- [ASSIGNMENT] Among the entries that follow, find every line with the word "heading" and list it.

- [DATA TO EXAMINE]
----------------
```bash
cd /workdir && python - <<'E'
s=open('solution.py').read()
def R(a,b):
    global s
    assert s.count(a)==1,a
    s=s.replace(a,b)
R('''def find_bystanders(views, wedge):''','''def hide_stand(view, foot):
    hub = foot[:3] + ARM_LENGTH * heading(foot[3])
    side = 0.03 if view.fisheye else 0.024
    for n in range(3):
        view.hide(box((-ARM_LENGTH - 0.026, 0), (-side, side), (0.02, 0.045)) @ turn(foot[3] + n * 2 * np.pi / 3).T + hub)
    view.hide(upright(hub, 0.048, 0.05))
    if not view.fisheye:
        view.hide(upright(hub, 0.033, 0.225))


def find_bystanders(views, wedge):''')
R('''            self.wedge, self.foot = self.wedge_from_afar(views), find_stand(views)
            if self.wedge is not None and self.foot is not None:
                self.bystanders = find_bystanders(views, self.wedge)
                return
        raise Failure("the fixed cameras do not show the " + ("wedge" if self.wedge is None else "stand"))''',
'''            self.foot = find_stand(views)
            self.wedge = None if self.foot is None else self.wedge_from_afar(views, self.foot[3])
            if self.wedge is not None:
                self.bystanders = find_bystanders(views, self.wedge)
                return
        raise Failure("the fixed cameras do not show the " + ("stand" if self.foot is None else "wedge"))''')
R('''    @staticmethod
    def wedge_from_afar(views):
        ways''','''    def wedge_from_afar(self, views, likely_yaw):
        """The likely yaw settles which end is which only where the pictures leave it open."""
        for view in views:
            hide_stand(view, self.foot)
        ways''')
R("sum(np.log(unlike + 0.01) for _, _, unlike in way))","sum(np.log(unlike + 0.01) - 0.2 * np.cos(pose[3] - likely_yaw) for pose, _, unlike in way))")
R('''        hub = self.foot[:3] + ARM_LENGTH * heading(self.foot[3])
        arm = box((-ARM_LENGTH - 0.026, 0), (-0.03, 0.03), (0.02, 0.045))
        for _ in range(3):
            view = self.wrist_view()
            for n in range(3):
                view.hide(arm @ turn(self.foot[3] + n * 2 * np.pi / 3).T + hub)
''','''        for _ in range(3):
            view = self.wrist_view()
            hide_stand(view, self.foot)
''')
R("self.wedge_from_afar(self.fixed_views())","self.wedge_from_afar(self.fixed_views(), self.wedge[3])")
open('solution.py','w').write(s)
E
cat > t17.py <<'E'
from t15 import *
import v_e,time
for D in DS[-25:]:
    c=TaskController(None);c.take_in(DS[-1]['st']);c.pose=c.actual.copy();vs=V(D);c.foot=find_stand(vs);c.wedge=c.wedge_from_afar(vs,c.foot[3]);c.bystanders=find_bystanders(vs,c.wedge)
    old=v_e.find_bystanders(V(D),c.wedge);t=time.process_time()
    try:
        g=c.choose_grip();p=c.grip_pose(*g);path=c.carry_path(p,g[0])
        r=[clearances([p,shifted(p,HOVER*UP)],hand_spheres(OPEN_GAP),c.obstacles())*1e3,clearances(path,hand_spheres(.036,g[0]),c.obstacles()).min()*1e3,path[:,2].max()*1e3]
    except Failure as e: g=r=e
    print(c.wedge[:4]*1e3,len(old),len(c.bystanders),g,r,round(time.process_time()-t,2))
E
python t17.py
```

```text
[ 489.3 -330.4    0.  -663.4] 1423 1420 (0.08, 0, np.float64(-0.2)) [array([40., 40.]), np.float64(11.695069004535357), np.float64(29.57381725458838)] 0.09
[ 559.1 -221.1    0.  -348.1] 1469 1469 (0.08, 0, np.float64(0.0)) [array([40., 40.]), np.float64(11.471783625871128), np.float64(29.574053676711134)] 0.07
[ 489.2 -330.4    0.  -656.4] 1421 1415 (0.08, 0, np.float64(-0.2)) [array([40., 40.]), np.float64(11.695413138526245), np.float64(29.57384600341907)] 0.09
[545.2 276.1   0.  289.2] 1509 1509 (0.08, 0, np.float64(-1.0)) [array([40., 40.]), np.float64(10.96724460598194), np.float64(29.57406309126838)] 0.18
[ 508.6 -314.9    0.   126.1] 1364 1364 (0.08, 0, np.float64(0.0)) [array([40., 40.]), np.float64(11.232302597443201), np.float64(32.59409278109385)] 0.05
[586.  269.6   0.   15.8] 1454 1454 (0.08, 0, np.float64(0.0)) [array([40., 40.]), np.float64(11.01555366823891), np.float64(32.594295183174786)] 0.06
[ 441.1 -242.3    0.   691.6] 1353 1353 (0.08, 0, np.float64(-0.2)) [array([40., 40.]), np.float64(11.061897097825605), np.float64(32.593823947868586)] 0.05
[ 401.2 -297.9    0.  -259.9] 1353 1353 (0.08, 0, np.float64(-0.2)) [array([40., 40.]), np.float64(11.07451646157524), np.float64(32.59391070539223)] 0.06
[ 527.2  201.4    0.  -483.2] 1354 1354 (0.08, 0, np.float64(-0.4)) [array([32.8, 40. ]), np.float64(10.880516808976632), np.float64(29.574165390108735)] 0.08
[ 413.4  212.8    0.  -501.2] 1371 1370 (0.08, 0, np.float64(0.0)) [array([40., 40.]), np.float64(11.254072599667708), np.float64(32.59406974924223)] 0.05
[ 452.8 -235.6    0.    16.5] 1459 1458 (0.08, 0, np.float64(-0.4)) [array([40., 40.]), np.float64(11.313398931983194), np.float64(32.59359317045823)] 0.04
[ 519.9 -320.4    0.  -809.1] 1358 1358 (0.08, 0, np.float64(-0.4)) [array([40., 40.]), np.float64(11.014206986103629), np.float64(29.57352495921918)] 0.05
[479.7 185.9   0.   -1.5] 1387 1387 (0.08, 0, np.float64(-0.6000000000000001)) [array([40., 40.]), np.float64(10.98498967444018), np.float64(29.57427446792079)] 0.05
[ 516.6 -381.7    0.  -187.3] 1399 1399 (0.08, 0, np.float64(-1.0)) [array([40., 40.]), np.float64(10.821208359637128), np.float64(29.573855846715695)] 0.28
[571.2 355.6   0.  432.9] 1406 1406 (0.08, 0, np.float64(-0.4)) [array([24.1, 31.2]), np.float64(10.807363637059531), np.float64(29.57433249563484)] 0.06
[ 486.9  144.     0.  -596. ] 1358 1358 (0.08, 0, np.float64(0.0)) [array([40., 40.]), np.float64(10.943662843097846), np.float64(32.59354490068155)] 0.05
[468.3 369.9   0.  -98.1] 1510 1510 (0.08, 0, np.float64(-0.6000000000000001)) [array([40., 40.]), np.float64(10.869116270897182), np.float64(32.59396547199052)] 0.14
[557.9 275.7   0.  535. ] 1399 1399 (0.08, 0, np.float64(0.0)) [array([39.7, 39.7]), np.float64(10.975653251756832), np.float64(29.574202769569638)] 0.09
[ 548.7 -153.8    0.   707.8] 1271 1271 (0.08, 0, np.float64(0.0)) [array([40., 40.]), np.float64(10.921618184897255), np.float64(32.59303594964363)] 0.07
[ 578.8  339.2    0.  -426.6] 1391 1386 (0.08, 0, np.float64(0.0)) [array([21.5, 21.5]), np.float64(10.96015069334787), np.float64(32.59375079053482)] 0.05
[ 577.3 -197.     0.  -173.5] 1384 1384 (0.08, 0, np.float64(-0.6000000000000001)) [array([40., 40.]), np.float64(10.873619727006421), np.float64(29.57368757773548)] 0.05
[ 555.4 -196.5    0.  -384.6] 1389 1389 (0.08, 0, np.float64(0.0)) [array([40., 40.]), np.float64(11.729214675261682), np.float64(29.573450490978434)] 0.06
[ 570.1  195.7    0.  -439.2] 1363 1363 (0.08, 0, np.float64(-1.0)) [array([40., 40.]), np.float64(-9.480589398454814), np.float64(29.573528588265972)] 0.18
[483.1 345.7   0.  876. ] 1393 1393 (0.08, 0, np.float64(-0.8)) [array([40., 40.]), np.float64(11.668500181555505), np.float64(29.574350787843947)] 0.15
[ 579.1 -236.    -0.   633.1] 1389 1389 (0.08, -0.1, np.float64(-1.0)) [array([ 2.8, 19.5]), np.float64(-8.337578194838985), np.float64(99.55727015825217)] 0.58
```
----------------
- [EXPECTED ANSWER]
    hub = foot[:3] + ARM_LENGTH * heading(foot[3])
R('''        hub = self.foot[:3] + ARM_LENGTH * heading(self.foot[3])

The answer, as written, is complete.